While most of the lesions are usually around the trunk of the body, it can spread to the palms and soles of the feet, and can also develop in the mouth, tongue and genitalia.
Milder cases may even go undetected.
If it is behaving similarly to previous monkeypox outbreaks, the lesions are generally not painful nor super itchy, though the WHO notes that they can be quite itchy or painful in severe cases.
Transmission can usually be avoided if you do not come in contact with materials or animals that could carry the virus, or animals that are sick and found in areas known to have monkeypox. Be mindful if you are traveling to areas that have had known cases, Barrett said.
“At this point, it is not thought that there are enough cases around for us to be changing anything about our general population movements.”
Good hand hygiene, like handwashing with soap and using hand sanitizer, also helps, along with wearing protective equipment when caring for someone who is infected.
Patients infected with the virus should be isolated as they will be infectious during various stages of the illness.
Barrett also recommends reporting it if you have a case, not only so you can get help and support, but also to prevent spread.
There is no proven treatment for the virus infection, according to the CDC, but the smallpox vaccine is known to also protect against monkeypox, with a greater than 85 per cent efficacy. Because the smallpox vaccine eradicated the disease, however, routine smallpox immunization for the general population ended in Canada and the United States in 1972.

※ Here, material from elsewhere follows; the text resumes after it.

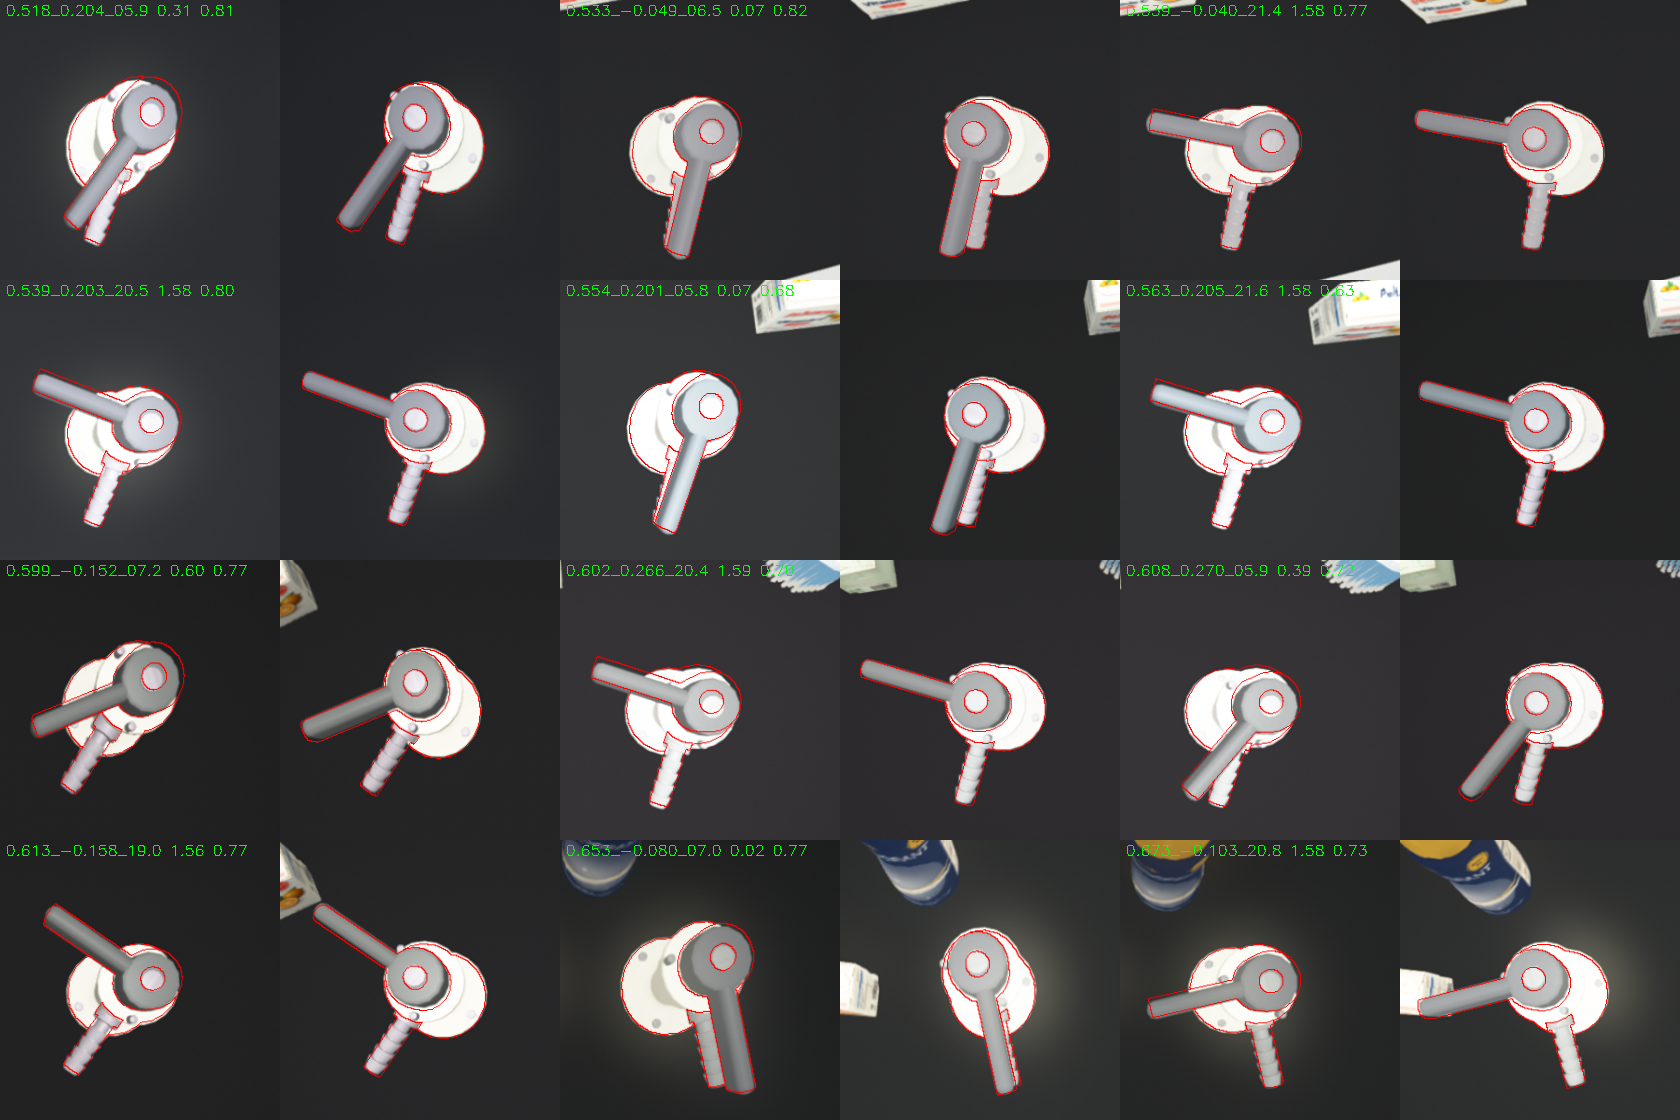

Vaccinating with the smallpox vaccine within four days and up to 14 days after initial contact with a confirmed case may help prevent disease. There is also a newer vaccine that was approved for the monkeypox in 2019, but the availability is limited. The WHO also notes that an antiviral agent known as tecovirimat developed for smallpox was licensed for monkeypox in 2022 by the European Medical Association, but is not yet widely available.
In Africa, one to 10 per cent of those infected with monkeypox die. Death rates are higher among children. A West African version and Congo Basin version have been identified, with the Congo Basin one considered much deadlier, accounting for the higher fatality rate. The WHO says that the case fatality ratio in recent times has been around three-to-six per cent. The suspected cases in Montreal and other overseas cases appear to involve the milder one.